Inspired by his Scout leader, a World War II veteran, LaRose decided around the age of 13 that he wanted to be like that man and be a Soldier. He joined the Army right out of high school at 18 years old. He served with the 101st Airborne Division and the U.S. Army Special Forces. After 10 years, he decided to get out of the Army and go to college at the Ohio State University. Then he entered the political arena and was sworn in as the Ohio Secretary of State in January 2019.

“Before I knew it 12 years had passed,” he said. “So here I am today, excited to be becoming a Soldier again. I’m looking forward to being Sgt. 1st Class LaRose again.”

LaRose stated that he had loved serving but that an economy of time issue had kept him busy with work and family, but he always missed it. The one day while in Washington, D.C., he ran into a Soldier with whom he had served and that friend, now a command sergeant major, encouraged him to return to the military and join his Army Reserve unit. The timing was right, so he decided to do it.

Due to the length of time he was out of the service, there were a few hoops to jump through in order to return to duty.

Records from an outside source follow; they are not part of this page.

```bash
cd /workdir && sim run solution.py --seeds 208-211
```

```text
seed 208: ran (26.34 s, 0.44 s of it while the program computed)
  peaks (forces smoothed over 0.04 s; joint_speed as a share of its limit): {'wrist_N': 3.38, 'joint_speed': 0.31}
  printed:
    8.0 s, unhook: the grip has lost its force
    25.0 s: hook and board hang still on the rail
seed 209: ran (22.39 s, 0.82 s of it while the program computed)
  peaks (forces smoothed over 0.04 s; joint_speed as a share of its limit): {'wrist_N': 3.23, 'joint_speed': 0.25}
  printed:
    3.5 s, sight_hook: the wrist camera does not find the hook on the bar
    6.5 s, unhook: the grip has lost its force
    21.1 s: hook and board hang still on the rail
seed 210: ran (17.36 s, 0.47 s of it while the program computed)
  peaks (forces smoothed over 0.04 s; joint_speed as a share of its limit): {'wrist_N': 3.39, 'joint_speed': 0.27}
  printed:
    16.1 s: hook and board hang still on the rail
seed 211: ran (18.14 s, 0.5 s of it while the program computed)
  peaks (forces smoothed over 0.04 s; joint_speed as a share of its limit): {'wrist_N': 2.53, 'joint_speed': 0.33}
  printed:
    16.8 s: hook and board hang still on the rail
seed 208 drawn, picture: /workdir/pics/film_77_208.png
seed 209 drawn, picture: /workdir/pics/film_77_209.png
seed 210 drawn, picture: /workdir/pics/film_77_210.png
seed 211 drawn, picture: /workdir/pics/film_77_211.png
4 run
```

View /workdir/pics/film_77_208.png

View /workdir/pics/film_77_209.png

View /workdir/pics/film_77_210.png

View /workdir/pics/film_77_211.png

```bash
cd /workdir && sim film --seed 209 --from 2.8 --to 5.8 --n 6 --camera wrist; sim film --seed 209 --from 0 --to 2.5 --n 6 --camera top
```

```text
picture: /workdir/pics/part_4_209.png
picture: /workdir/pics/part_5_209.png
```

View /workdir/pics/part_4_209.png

“It’s not as easy as I recall from when I was 18, that’s for sure,” he said. Despite the difficulties and unusual circumstances, he and his recruiter never gave up even though there were plenty of opportunities to do so.

"Mr. LaRose has chosen to serve his country in several ways,” said Army Recruiter Sgt. 1st Class Jason Connor. “I think that his getting in the Army and then going to serve his country in a more political way and then deciding to get back in is a display of true love for the country.”

Connor explained that this was longest he had seen anyone out of the military and then return to duty. The ensuing process was a difficult one, and since many aspects had not been tackled before, it took about five months. The average Soldier, either new or prior service, can be processed in less than one.

Connor also remarked that LaRose wasn’t doing it for money or recognition, but because he loves his country and that the effort to get him back in the military was worth the effort.

“The first time you look in the mirror and see a Soldier looking back at you, it’s something you’ll never forget.” LaRose said, having first had that experience at 18 at Fort Leonard Wood, Missouri.

“Today when I take the oath of enlistment it’s going to be one of those great days of my life.”

LaRose believes that even though he took that oath over 23 years ago, it was a lifelong commitment. It didn’t end when he took off his uniform 12 years ago, but has continued unbroken, and now he can keep his oath once again wearing the Soldier’s uniform.

“Being a Soldier is part of who I am,” LaRose said. “It’s not just a thing I did for 10 years. It’s part of me at my core.”

The ceremony took place on March 1, at the Columbus Military Entrance Processing Station (MEPS) and LaRose was sworn in by his friend Capt. Nicholas Dixon, with whom he had previously served. Coincidentally, March 1 is the 218th anniversary of Ohio statehood, a fitting date for the Ohio Secretary of State to be sworn in to the Army Reserve.

After the hand was raised and the oath taken, a few more documents needed to be signed and LaRose would make a call to the man who was the inspiration for his joining the Army in the first place, the World War II veteran of D-Day, Bill Miller, a recipient of the Purple Heart, the Bronze Star with a “V” device denoting valor and a Silver Star, the nation’s third highest award for valor.

“He will be one of the first calls I make when I get out here,” he said.